Here is the complete Product Requirements Document (PRD) for the project:
<prd>
[paste your JSON/XML PRD here]
</prd>
INSTRUCTIONS:
1. Read the entire PRD before writing any code
2. Implement features in priority order (P0 first, then P1, then P2)
3. Follow the exact data models specified, do not add or remove fields
4. Match the API endpoints exactly as defined
5. For each page, implement all listed components
6. Apply all constraints (performance, security, rate limits)
7. Use the specified tech stack, do not substitute libraries
8. Add proper error handling and loading states for every user-facing feature
9. Write clean, typed code with clear file organization
Start with the project scaffold and database schema, then implement features
one by one. After each feature, confirm completion before moving to the next.Pro Tips for Better Results
Break it into breaths. Not the full sweep at once. Divide the PRD into natural pauses, database first, then auth, core flows, surface polish. Agents settle deeper into focused steps than vast horizons.

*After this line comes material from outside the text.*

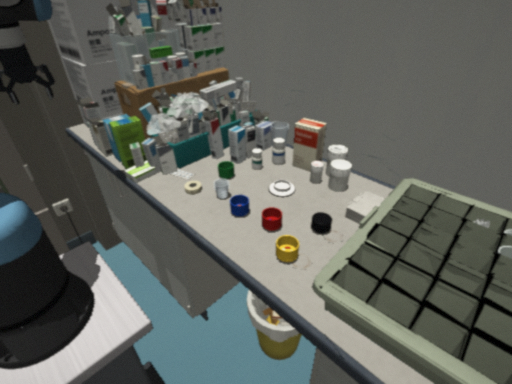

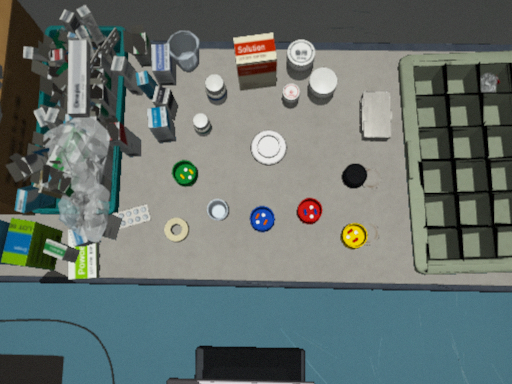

Reference those feature IDs. With PRD in place, a note like "Now shape F001 — Voice Training" calls it precisely, data in view, paths clear.
Weave in what to leave untouched. "No ORMs, raw SQL alone." "Hold to the PRD, no extras." This guards against sprawl, overreach.
Tuck a decisions log into the PRD. A quiet anchor for choices, keeping the agent's path aligned:
{
"decisions": [
{ "decision": "Use server components by default, client components only when needed" },
{ "decision": "All API routes return consistent { data, error } response shape" },
{ "decision": "Use Supabase RLS instead of middleware for authorization" }
]
}The 30-Minute PRD Workflow
This is the rhythm I follow for each MVP.
- 5 min — Spill the idea raw into Claude's ear. Unfiltered, alive.
- 5 min — Ask it to form the PRD in JSON. Glance over, let it settle.
- 10 min — Tend it gently. Edge cases, data shapes, criteria made clear. Your knowing shapes it here.
- 5 min — Layer in tech bounds, choices, what stays aside.
- 5 min — Part it into phases, set the order.
Total: 30 minutes. And there it rests, turning your agent from scattered spark to steady hand, delivering your outline true.
The Quiet Edge
All chase the next AI tool. Yet the deeper hold lies in the seed, the articulation. A tended PRD parts the weekend tangle from an afternoon's close.
Agents listen well enough. The pause is ours, in naming the shape clearly.
Write the PRD. Give it form. Offer it forward. Let it land.